Orfeo toolbox

Orfeo Toolbox (OTB) is a library for remote sensing image processing.[1] The project was initiated by the French space agency (CNES)[1] in 2006 and is under heavy development. The software is released under a free licence; a number of contributors outside CNES are taking part in development and integrating into other projects. The goal is to provide potential users of satellite images with all the tools necessary to use these images.[2] The library is originally targeted at high resolution images acquired by the Orfeo constellation: Pleiades satellites and Cosmo-Skymed but also handles other sensors.

Orfeo Toolbox
Developer(s)CNES
Stable release
7.0.0 / October 19, 2019 (2019-10-19)
Repository
Written inC++, Python
TypeLibrary
LicenseApache-2.0
Websiteorfeo-toolbox.org

Purpose

OTB provides:[3]

  • Image access: read/write access for most remote sensing image formats (using GDAL), meta-data access, visualization [4]
  • Data access: vector data access (shapefile, kml), DEM model, lidar data [5]
  • Filtering: blurring, denoising, enhancement for optical or radar data [6]
  • Feature extraction: texture computations including Haralick, SFS, Pantex, Edge density, points of interest, alignments, lines, SIFT, SURF [7]
  • Image segmentation: region growing, watershed, level sets [8]
  • Classification: K-means, SVM, Markov random fields and access to all OpenCV machine learning algorithms[9]
  • Change detection [10]
  • Stereo reconstruction from images
  • Orthorectification and map projections (using ossim) [11]
  • Radiometric indices (vegetation, water, soil) [12]
  • Object-based segmentation and filtering
  • PCA computation
  • Visualization: a flexible visualization system, customizable via plugins;
  • and more.

Languages and interaction with other software

OTB is a C++ library, based on Insight toolkit (ITK), a medical image processing library.

Bindings are developed for Python and are available as the separate OTB-Wrapping project.
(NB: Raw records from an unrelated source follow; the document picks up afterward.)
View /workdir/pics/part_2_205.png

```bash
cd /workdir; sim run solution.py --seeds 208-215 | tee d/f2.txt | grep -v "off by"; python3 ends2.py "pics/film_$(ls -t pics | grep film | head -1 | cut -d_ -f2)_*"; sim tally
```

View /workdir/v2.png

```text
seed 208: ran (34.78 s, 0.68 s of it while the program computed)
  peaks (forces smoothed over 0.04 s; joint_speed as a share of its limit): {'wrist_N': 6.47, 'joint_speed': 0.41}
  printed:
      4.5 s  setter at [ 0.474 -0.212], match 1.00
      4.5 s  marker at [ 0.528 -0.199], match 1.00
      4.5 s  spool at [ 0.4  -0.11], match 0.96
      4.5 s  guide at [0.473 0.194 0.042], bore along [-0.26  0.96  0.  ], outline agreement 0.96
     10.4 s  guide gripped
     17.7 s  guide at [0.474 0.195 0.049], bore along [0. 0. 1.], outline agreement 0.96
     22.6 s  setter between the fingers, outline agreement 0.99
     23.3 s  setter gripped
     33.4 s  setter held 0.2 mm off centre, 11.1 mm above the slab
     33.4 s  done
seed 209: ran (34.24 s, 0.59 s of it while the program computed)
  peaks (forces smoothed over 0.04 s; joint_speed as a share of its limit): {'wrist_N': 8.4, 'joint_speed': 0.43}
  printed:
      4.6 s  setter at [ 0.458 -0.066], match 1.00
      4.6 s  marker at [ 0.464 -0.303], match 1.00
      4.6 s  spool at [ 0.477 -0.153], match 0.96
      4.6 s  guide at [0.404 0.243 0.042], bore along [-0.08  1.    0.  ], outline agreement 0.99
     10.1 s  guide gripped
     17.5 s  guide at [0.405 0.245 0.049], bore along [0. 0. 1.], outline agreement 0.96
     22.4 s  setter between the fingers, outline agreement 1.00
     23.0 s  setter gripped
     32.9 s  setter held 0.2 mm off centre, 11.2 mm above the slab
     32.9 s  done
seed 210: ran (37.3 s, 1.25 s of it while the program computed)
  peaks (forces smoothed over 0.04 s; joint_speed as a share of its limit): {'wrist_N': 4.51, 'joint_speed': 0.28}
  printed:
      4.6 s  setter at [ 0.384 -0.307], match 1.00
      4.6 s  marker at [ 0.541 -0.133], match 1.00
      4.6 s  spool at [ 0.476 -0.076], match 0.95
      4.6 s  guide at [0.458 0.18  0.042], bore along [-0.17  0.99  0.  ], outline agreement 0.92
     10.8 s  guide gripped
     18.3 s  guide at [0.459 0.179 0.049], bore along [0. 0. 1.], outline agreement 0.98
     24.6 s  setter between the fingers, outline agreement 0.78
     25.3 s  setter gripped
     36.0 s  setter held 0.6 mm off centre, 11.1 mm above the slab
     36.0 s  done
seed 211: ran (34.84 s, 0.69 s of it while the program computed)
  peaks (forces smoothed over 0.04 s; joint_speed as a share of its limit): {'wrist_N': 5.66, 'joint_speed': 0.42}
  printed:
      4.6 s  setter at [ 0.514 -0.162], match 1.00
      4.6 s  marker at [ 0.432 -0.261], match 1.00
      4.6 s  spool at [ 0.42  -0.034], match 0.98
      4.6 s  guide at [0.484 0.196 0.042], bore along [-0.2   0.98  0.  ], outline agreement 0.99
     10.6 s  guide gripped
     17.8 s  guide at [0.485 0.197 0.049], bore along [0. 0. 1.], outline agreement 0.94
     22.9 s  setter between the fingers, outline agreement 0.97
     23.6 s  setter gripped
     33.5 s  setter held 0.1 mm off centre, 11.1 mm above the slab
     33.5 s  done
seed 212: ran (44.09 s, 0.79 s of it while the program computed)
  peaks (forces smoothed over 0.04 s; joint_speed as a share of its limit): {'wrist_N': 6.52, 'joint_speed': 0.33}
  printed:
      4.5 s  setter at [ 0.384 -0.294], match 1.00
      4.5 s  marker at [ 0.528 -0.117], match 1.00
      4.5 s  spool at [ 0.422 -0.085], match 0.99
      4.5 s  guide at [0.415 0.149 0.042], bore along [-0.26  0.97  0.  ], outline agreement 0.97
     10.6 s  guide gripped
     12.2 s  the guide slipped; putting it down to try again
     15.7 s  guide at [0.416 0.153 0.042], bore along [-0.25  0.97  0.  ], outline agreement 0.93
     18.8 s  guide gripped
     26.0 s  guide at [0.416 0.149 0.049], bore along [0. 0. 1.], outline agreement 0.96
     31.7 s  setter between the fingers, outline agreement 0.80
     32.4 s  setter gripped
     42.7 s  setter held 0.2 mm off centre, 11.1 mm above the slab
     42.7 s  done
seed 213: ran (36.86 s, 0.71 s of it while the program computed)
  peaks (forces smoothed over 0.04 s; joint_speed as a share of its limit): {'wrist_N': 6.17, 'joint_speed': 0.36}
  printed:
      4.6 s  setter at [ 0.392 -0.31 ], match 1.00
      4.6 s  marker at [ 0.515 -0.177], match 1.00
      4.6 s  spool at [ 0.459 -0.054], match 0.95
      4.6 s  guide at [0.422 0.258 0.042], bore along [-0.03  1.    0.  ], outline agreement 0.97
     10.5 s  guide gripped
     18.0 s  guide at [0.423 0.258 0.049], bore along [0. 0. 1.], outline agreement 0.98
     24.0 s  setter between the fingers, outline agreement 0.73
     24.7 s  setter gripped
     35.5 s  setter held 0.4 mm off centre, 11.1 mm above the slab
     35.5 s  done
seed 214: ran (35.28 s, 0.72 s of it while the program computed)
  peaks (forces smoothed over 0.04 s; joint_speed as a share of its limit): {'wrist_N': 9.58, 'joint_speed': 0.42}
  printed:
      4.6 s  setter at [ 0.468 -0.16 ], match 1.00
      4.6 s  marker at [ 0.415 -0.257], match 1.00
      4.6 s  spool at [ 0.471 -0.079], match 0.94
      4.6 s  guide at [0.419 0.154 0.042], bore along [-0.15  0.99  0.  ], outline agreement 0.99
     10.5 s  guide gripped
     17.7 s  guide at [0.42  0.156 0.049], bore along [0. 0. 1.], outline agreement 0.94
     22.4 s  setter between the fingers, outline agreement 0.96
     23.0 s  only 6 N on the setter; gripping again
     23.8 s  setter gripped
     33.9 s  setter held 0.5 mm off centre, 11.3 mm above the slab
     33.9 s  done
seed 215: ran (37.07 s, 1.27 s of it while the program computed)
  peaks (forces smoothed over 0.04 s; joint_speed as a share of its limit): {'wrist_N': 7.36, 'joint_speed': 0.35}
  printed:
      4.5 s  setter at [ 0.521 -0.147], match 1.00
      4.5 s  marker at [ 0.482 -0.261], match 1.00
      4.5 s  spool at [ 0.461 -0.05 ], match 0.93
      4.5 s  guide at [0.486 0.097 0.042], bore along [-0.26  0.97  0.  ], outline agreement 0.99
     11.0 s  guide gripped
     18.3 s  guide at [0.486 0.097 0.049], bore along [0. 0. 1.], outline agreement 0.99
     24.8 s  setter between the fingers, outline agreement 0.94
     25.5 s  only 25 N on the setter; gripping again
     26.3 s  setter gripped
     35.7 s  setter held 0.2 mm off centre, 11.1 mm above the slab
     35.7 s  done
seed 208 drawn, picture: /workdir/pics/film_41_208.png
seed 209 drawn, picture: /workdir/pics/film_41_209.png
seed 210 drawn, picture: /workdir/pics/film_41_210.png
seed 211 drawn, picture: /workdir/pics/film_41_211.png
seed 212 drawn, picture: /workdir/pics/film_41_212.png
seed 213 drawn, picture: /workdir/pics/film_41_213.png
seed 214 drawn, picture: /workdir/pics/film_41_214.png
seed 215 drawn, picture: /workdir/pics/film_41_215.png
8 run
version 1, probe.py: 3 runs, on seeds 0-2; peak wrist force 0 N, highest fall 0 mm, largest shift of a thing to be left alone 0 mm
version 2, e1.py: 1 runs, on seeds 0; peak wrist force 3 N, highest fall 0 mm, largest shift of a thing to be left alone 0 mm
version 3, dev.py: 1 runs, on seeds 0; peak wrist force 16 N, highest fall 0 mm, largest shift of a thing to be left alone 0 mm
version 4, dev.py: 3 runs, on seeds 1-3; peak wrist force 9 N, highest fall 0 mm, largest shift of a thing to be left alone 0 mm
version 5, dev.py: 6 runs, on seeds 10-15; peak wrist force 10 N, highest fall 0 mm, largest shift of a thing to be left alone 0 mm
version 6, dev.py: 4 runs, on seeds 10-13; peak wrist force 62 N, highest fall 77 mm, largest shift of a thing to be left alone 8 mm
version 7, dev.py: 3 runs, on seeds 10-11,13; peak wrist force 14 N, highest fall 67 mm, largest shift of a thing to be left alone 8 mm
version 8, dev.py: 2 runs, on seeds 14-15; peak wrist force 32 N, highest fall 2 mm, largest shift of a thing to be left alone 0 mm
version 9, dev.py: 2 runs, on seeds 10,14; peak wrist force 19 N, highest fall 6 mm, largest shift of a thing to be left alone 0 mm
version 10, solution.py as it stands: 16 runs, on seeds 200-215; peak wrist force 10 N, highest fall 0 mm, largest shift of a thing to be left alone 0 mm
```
A blog post on the orfeo-toolbox blog details an example using the python wrapping [13]

A method to use OTB components within IDL/ENVI has been published.

One of the OTB user defined a procedure to use the library capabilities from MATLAB.[14]

Since late 2009,[15] some modules are developed as processing plugins[16] for QGIS. Modules for classification, segmentation, hill shading have provided. This effort has not been funded so far and relies only on volunteers.

OTB algorithms are now available in QGIS through the processing framework Sextante.

Applications

Additionally to the library, several applications with GUI are distributed. These application enable interactive segmentation, orthorectification, classification, image registration, etc...

Monteverdi (version 1 and 2)

The OTB-Applications package makes available a set of simple software tools which were designed to demonstrates what can be done with OTB. Many users started using these applications for real processing tasks, so we tried to make them more generic, more robust and easy to use. It supports raster and vector data and integrates most of the already existing OTB applications. The architecture takes advantage of the streaming and multi-threading capabilities of the OTB pipeline. It also uses cool features such as processing on demand and automagic file format I/O. The application is called Monteverdi,[17] since this is the name of the Orfeo composer. This is also in memory of the great (and once open source) Khoros/Cantata software.[18]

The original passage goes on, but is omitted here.